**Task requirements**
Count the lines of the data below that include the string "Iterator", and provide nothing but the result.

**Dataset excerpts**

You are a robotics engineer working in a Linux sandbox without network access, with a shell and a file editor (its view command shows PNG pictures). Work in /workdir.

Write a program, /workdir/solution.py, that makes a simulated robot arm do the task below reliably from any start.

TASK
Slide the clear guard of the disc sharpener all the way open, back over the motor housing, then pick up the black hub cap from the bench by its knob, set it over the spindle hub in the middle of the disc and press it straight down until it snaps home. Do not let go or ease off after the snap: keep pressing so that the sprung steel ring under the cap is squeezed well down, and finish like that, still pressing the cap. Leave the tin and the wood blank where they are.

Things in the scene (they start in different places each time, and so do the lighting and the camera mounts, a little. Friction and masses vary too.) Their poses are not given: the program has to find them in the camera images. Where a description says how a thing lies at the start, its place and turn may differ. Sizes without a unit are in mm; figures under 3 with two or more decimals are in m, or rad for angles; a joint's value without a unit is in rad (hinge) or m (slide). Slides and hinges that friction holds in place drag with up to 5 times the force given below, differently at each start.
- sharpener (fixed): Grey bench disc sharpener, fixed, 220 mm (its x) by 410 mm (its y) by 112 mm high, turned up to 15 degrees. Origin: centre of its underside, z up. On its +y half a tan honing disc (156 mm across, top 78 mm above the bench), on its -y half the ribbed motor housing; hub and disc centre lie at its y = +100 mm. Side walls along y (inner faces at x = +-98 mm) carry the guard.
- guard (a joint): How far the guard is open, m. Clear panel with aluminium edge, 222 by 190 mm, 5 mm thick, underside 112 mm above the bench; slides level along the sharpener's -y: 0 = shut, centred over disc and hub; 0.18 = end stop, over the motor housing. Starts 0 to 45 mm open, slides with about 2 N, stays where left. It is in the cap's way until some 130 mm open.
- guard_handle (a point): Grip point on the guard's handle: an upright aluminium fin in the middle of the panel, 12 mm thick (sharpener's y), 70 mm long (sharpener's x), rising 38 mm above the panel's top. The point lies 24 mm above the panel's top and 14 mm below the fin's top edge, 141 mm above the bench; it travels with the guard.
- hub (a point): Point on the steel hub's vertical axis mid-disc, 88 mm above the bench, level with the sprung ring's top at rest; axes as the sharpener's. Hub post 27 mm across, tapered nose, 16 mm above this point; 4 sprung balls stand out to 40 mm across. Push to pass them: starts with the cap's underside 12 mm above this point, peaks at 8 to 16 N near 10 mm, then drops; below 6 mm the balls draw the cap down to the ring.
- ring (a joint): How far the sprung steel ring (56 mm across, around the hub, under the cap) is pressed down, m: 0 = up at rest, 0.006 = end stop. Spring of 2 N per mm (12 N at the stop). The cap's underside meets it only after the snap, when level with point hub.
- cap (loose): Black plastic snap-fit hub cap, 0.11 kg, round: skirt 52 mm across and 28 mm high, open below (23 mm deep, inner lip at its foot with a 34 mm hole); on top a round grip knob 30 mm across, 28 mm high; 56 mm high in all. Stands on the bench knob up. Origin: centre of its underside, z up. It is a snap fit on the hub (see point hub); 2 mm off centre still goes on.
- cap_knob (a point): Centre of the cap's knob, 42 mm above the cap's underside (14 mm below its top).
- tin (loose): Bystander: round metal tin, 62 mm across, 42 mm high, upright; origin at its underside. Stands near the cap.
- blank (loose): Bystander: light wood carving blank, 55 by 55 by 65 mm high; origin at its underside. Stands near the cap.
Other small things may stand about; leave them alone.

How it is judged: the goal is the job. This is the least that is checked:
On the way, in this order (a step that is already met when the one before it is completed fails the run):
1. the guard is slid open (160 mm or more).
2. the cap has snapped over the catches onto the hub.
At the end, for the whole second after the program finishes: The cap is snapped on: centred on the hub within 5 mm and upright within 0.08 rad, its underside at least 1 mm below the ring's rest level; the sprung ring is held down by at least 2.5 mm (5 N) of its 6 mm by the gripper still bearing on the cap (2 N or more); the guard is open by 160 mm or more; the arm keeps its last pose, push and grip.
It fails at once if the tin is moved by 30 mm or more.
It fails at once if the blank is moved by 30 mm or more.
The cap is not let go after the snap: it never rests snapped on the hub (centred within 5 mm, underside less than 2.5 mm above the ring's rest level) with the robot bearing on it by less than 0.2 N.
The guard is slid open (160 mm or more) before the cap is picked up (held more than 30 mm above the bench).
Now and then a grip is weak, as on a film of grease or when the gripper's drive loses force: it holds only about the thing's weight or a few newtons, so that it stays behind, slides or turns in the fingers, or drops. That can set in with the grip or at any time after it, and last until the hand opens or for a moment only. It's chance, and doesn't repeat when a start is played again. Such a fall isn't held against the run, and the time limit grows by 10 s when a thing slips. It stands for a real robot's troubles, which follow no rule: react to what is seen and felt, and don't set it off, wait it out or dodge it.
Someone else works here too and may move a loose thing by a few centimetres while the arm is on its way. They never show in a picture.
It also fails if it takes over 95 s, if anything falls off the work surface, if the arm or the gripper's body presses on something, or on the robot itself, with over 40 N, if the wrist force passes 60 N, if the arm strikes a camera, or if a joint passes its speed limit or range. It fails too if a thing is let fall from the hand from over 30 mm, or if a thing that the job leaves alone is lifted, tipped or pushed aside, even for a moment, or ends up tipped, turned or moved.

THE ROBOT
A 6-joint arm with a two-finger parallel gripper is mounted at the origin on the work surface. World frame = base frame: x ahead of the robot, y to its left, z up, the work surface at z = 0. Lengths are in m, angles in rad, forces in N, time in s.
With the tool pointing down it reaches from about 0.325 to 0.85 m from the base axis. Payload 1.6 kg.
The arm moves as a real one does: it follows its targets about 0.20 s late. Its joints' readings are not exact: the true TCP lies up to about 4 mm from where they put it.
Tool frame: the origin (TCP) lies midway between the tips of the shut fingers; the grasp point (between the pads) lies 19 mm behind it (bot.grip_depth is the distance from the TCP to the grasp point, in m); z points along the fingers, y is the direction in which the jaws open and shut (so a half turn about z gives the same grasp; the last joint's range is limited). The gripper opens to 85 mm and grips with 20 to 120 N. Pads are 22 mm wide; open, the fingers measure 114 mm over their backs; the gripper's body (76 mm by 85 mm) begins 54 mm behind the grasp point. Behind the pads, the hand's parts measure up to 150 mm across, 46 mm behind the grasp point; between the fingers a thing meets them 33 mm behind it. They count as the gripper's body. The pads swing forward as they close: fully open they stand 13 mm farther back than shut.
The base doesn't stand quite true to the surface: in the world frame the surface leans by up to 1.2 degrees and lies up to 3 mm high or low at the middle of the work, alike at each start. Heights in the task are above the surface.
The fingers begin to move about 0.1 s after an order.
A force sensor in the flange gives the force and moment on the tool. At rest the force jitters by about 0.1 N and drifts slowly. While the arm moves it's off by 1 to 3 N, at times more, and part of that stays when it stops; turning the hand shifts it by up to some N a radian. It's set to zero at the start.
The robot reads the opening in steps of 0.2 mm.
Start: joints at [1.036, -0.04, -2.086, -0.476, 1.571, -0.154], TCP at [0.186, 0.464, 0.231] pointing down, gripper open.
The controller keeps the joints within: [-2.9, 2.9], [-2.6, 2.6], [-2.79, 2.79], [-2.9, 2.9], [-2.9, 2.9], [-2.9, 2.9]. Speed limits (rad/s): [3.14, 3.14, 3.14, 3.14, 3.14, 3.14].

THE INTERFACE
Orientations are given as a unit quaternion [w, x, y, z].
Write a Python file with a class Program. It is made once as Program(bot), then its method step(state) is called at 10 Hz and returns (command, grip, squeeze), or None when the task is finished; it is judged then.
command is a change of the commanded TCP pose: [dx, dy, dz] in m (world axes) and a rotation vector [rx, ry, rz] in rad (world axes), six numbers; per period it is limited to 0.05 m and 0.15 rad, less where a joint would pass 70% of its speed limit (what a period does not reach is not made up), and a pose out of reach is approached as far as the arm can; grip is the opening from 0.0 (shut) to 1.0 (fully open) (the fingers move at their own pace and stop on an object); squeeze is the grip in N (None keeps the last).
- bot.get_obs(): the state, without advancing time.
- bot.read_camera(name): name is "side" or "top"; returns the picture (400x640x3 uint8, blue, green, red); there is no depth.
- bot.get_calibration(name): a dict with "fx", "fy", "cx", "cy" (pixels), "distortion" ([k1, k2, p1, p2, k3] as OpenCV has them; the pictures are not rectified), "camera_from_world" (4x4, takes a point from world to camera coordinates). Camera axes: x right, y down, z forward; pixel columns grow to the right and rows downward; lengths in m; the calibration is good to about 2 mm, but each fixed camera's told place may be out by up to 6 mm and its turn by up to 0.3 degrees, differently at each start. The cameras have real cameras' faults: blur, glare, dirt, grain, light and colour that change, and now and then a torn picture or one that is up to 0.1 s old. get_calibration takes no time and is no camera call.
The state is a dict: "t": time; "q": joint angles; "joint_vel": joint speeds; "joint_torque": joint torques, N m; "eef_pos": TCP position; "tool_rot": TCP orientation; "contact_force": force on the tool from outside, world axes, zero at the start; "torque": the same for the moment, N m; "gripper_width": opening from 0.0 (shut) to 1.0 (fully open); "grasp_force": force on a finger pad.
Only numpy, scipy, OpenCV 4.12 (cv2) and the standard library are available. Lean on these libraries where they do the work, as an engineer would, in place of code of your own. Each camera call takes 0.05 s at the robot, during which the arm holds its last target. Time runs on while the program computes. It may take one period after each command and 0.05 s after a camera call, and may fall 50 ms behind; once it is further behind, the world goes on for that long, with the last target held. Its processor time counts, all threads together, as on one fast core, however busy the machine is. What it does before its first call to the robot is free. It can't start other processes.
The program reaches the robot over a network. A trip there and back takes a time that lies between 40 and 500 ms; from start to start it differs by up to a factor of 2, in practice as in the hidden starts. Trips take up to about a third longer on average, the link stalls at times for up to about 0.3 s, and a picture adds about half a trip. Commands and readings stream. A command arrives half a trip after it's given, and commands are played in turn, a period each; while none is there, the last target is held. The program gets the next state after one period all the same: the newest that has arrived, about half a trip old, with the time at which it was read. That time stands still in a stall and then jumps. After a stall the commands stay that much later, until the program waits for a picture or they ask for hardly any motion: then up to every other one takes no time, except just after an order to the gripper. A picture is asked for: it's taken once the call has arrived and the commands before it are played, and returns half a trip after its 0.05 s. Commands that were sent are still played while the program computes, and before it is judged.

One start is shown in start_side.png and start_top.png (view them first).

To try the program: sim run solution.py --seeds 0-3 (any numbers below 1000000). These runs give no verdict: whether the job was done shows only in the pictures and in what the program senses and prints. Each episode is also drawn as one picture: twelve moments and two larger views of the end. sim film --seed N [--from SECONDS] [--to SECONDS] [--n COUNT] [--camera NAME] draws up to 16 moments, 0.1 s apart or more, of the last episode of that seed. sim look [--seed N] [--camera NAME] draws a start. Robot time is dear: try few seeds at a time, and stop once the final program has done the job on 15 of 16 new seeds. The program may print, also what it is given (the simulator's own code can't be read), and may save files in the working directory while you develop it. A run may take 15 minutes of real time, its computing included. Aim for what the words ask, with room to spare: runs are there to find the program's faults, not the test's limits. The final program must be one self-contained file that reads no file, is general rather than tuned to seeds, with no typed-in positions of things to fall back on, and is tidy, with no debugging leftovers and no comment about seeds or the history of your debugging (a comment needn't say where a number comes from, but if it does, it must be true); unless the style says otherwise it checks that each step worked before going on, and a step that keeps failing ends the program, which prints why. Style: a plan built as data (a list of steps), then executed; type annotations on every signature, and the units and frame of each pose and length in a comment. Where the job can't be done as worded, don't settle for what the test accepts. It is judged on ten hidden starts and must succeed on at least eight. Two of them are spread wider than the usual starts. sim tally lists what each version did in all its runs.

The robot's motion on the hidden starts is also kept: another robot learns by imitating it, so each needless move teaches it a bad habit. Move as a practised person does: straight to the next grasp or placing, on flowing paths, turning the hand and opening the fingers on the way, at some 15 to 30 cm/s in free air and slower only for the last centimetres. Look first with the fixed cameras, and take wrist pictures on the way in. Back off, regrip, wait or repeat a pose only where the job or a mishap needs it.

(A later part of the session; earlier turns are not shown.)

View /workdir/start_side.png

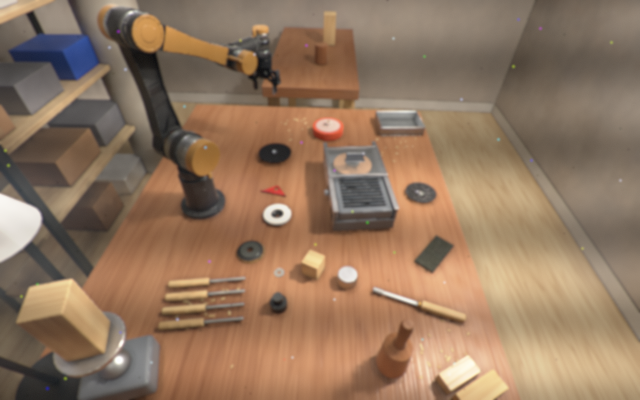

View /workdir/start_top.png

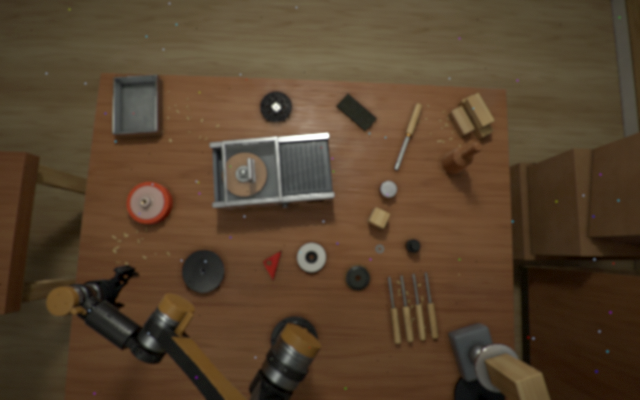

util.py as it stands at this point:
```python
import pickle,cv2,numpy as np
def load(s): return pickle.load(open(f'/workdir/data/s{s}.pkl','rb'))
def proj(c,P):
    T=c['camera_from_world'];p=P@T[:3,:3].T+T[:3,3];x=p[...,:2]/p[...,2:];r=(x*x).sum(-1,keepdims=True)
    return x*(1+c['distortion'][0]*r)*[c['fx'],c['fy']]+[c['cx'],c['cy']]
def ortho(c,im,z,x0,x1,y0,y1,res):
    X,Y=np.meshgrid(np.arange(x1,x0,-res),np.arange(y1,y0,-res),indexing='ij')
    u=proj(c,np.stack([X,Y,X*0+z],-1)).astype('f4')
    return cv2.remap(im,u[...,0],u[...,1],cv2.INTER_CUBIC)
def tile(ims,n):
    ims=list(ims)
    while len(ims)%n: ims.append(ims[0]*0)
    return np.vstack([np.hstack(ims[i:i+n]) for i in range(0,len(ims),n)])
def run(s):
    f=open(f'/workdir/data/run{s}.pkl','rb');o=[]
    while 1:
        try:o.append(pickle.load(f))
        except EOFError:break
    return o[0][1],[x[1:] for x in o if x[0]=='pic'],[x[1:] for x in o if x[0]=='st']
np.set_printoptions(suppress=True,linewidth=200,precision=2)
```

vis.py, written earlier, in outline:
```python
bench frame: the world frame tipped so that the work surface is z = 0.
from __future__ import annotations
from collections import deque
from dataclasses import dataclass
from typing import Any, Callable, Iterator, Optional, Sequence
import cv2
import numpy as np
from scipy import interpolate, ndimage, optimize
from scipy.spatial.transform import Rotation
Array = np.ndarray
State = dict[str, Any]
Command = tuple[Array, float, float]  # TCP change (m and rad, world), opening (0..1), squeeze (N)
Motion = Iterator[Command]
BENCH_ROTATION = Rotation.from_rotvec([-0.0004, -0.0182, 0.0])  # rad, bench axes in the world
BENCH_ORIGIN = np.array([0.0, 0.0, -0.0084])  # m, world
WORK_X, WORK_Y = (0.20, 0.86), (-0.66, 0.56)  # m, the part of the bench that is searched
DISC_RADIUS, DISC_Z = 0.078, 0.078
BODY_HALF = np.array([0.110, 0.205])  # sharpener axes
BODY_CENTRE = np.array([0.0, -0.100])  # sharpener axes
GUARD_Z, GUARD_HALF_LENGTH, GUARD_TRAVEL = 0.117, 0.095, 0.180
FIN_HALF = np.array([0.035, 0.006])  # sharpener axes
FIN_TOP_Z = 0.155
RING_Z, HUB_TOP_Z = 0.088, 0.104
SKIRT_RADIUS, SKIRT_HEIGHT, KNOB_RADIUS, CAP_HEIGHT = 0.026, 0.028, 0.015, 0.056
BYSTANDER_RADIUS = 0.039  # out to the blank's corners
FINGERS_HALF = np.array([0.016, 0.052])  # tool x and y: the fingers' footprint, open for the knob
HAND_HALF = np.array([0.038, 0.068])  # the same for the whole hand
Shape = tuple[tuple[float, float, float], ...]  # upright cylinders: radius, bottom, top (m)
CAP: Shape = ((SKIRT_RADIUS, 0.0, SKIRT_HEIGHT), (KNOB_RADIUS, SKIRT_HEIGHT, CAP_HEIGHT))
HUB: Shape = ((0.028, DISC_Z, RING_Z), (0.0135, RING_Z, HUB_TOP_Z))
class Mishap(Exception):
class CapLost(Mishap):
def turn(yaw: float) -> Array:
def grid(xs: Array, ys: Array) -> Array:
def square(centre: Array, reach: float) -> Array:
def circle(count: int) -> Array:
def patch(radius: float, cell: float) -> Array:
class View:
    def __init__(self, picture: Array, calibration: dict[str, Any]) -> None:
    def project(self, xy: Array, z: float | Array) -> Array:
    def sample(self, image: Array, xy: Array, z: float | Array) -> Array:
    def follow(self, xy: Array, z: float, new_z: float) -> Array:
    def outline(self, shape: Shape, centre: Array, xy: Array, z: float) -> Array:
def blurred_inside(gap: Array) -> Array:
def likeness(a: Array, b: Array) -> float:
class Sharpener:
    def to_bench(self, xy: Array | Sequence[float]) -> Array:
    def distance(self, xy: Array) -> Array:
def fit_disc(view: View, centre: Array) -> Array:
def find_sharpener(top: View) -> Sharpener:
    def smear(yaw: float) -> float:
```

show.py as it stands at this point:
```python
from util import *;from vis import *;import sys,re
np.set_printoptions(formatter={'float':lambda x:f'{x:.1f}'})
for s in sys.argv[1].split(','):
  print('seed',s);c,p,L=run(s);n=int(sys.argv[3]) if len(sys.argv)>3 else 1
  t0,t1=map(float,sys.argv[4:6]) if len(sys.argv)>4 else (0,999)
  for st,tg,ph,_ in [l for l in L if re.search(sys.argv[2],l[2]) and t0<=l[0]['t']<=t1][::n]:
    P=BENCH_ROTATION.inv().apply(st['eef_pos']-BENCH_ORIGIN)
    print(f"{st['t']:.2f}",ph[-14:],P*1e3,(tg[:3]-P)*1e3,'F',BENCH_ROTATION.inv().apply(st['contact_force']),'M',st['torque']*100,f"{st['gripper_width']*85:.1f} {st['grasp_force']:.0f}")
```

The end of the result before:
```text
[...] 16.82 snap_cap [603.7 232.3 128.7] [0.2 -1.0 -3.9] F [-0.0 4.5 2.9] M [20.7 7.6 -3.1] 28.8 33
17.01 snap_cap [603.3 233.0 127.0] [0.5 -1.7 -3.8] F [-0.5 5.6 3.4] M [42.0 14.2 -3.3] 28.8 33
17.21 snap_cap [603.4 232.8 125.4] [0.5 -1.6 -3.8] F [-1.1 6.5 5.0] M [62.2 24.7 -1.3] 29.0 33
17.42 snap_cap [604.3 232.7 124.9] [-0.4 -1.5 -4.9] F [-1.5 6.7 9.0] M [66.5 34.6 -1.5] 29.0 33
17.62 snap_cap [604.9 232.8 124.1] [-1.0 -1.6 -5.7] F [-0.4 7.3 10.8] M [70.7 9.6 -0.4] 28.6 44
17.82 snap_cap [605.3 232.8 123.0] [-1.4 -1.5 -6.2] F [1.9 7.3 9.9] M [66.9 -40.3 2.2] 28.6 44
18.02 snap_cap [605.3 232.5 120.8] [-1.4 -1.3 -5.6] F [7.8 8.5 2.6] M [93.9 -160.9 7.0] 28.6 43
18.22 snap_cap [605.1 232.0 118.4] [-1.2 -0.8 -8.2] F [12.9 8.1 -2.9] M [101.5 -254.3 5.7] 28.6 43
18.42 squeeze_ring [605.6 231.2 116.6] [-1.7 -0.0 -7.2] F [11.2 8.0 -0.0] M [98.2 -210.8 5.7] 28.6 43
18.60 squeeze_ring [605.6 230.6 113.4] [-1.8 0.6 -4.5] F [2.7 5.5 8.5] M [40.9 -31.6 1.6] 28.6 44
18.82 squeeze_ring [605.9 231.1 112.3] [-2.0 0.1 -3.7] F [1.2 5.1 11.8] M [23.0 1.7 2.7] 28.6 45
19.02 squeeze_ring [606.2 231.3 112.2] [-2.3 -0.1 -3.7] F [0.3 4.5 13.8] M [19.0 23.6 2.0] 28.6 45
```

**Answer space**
2